Es imposible describir tanta belleza, tanta armonía, tanto detalle cautivador, tanta emoción estética como la que se siente al recorrer esas obras de arte, fruto de la complicidad entre la madre naturaleza y las exquisitas manos de los maestros jardineros japoneses, una profesión altamente respetada en aquel país.

Pero no todos los jardines japoneses son de plantas. En el antiguo templo zen de Ryoan la principal atracción es su jardín de piedras blancas, de estilo kare sansui (paisaje seco), en el que quince rocas de mediano tamaño destacan como islas, aparentemente dispuestas al azar, sobre un mar de guijarros blancos primorosamente rastrillados. A mí me pareció, el jardín seco, lo menos interesante de ese templo maravilloso, lleno de rincones deliciosos y edificios bellísimos, enmarcados por ramas de cerezos en flor. Baste decir que mi cámara pareció volverse loca y estuve más de una hora disparando fotos sin cesar.

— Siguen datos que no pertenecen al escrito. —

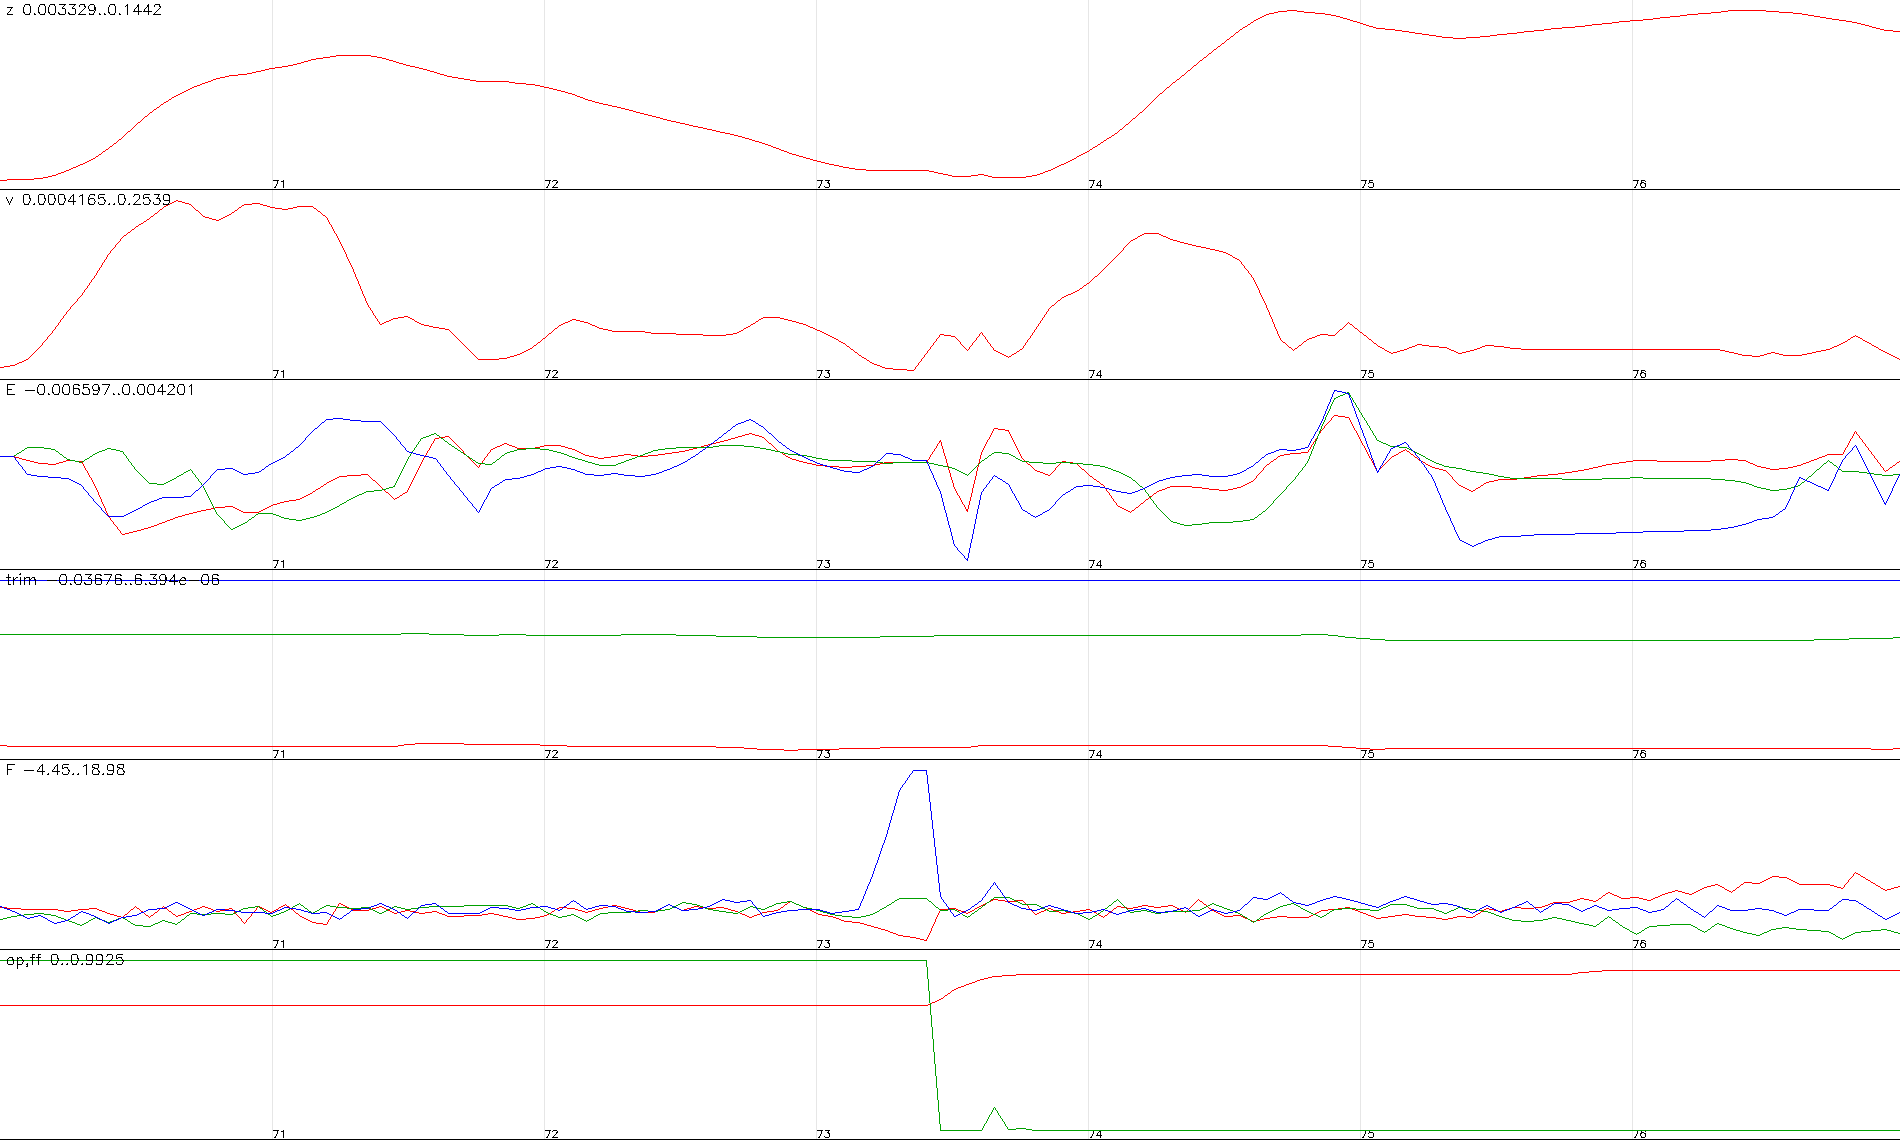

DSCN0249.jpg image by Ibado


El atardecer es el momento más propicio para trepar por la abigarrada calle, jalonada de tiendas, que lleva hasta Kiyomizu (Agua Clara), uno de los templos budistas más importantes del país. El impacto sensorial de la enorme estructura naranja recortándose sobre un cielo azul sin mácula y bañada por la suave luz de un sol agonizante es una estampa difícil de olvidar. Más arriba, coronando la colina, se halla la espectacular terraza de madera, sustentada sobre ciento treinta y nueve cipreses ensamblados sin utilizar un solo clavo. Es tal la altura del espléndido mirador sobre la falda de la montaña que los japoneses utilizan la expresión «como saltar desde la terraza de Kiyomizu» para referirse metafóricamente a cualquier acto que entrañe gran valor y coraje. Al pie de la estructura mana la fuente de agua clara y helada donde los monjes se purifican cada día del año.










1 comentario:

Sony dijo...

y las cerezas estan hasta en las tartas,mmmmmmmm que rico!!!!!!!y que maravilla debe ser poder ver esos jardines tan coloridos,caminar por sus parques y conocer un poco de esta cultura tan milenaria.